You asked for ideas on where the idea that if math problems aren't immediately solvable, then the teacher did not teach the correct prodedure for solution. I really don't KNOW where children get this idea, but I do have some suspicions.
1. It makes a good excuse and many  if not most  parents believe everything their children tell them about what goes on in a classroom. With the "The teacher didn't teach me how." complaint, the child is not responsible for homework or low grades.
2. Our mathematics curriculum emphasizes computation skills at most levels. I don't think that computation should be deemphasized, just supplemented. Children do not balk at spending hours on a drawing and some math problems should require the same amount of time, thinking, planning. I think this is a good excuse for some involved computation also. Certainly division by 4 digit numbers is properly done on a calculator once a child understands the algorithm, but grinding through messy problems teaches perseverence and ESTIMATION skills.
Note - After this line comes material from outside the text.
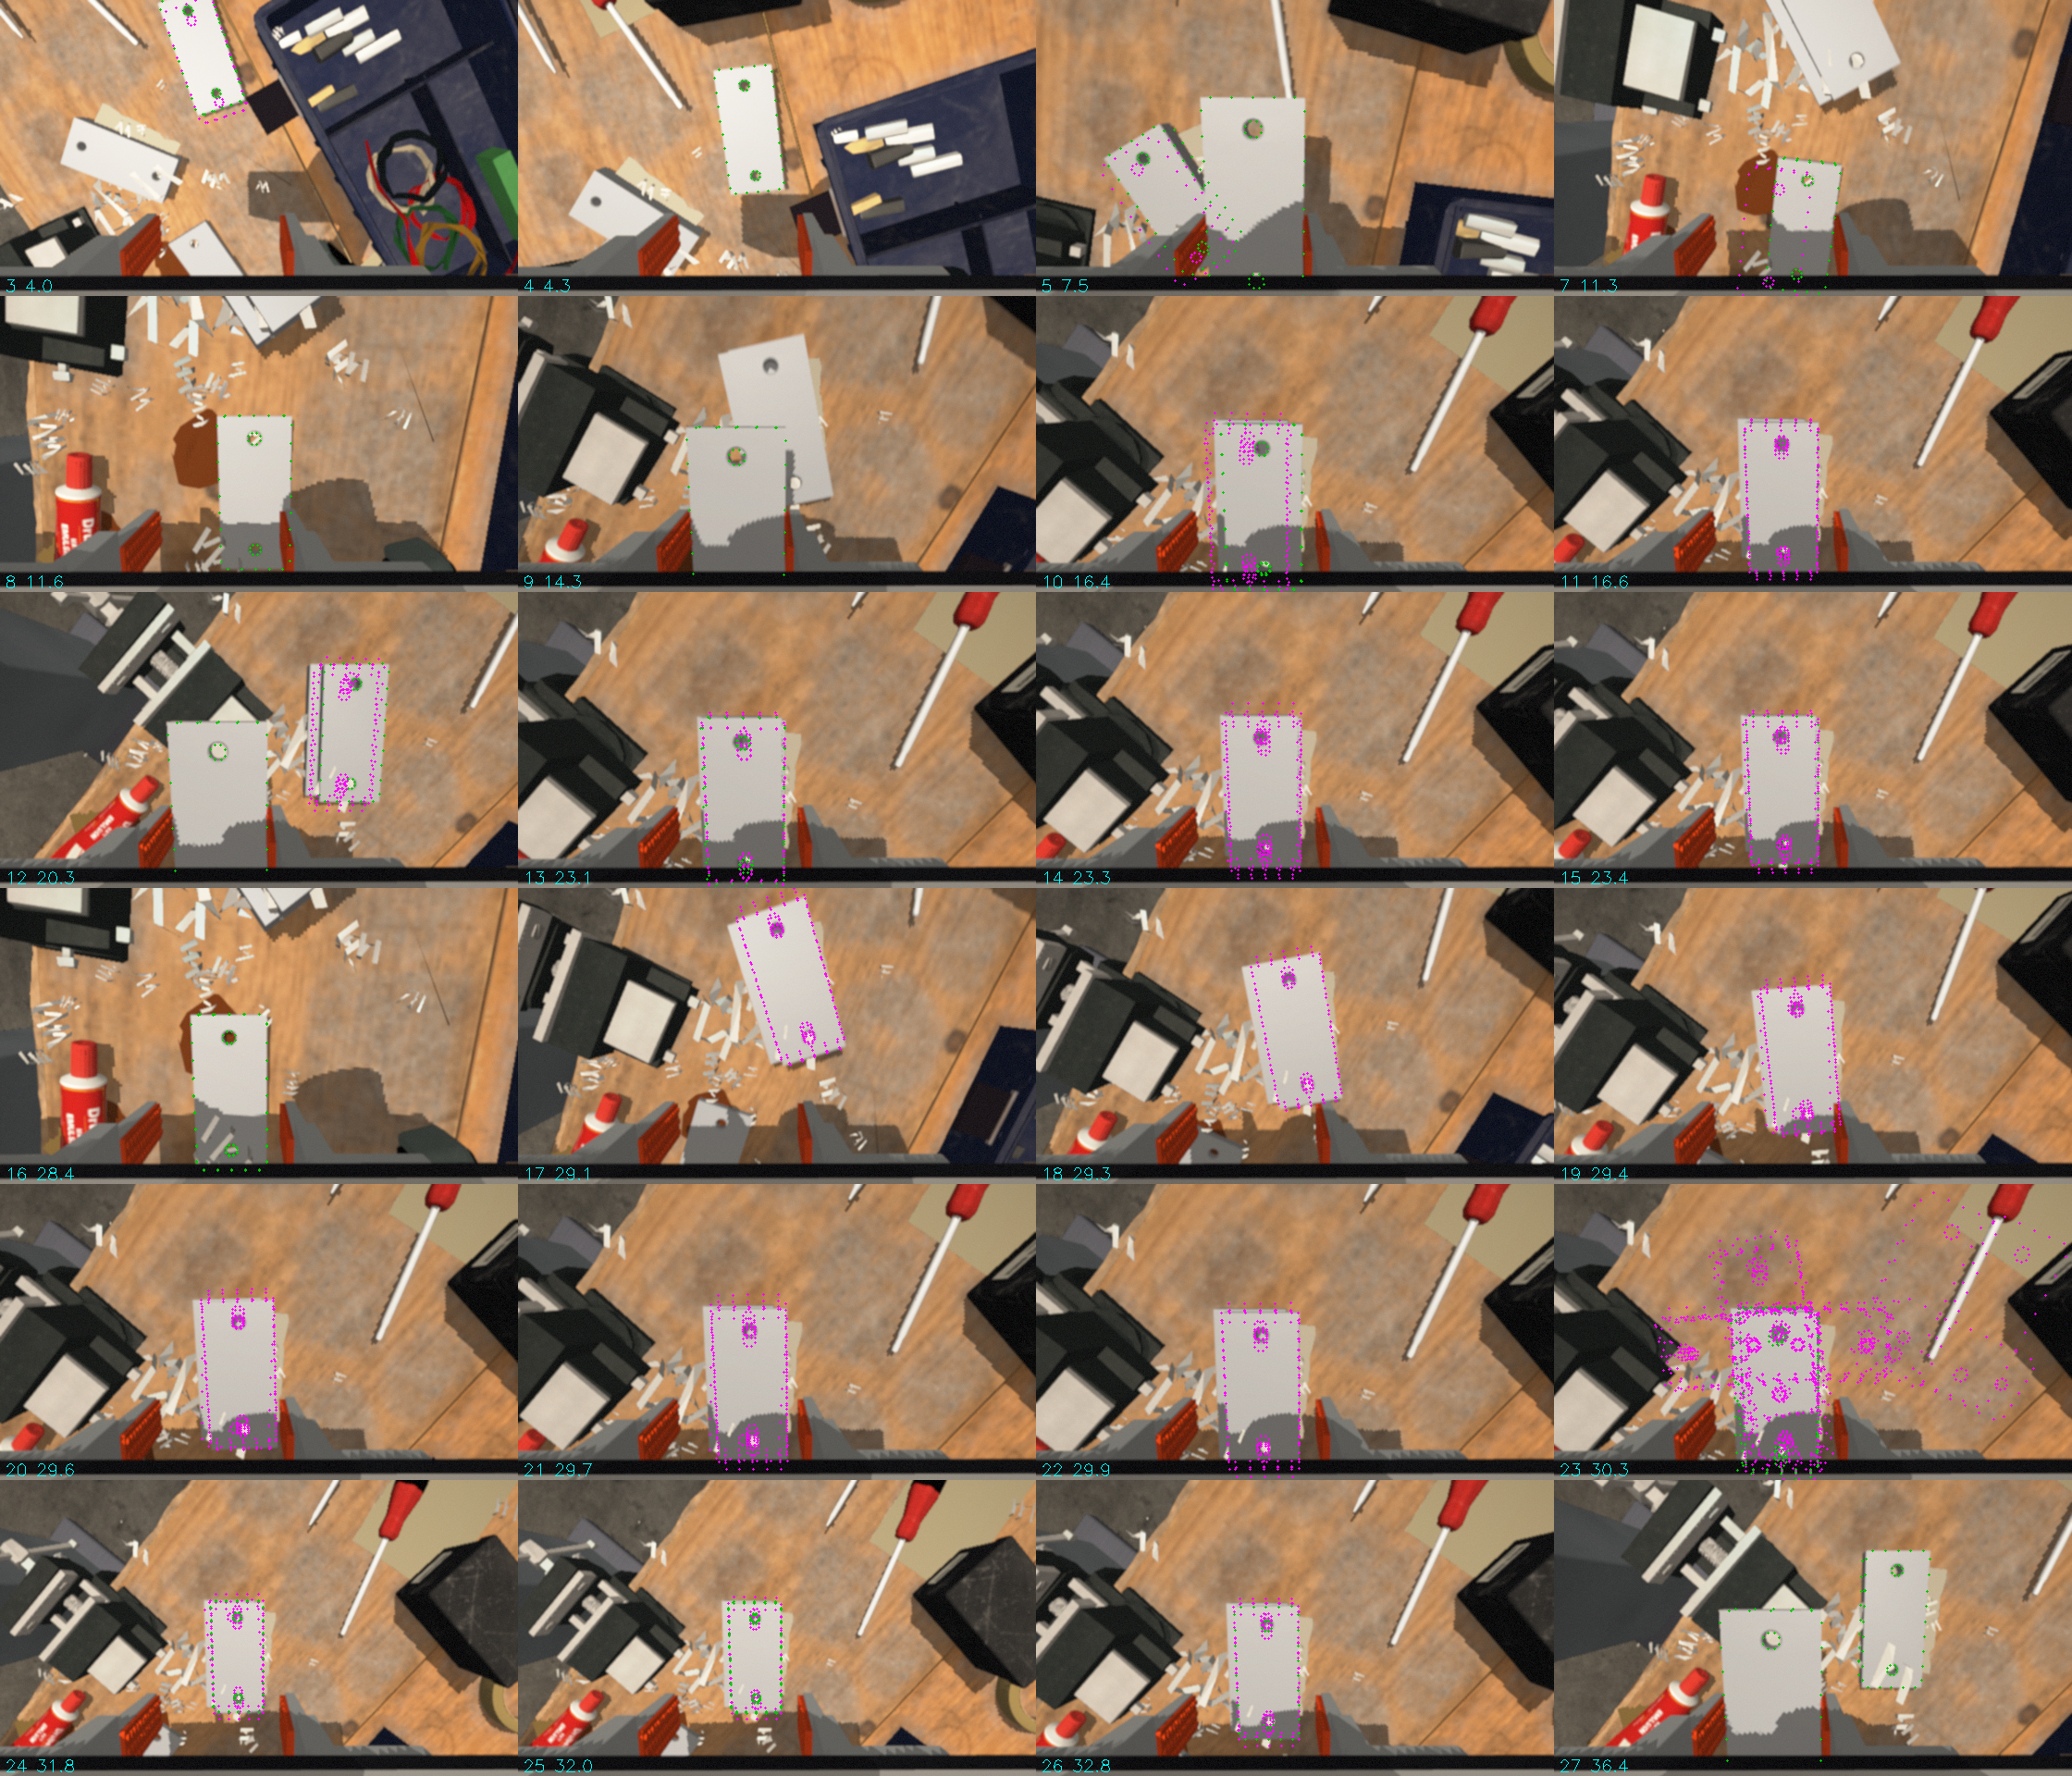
I once took a class of average eighth graders and taught them the square root algorithm. My reason for doing so was so that they would be able to do something that their more advanced classmates could not. Most were successful and very proud of themselves.
3. There is entirely too much emphasis on NOT making mistakes. Thus trying something unfamiliar is very risky and scary. Children will happily practice doing what they know and resist trying the unfamiliar. (As an experiment, assign an arithmetic review sheet to an upperlevel class on a substitute day. I bet they will complete it and hand it in with little complaint.)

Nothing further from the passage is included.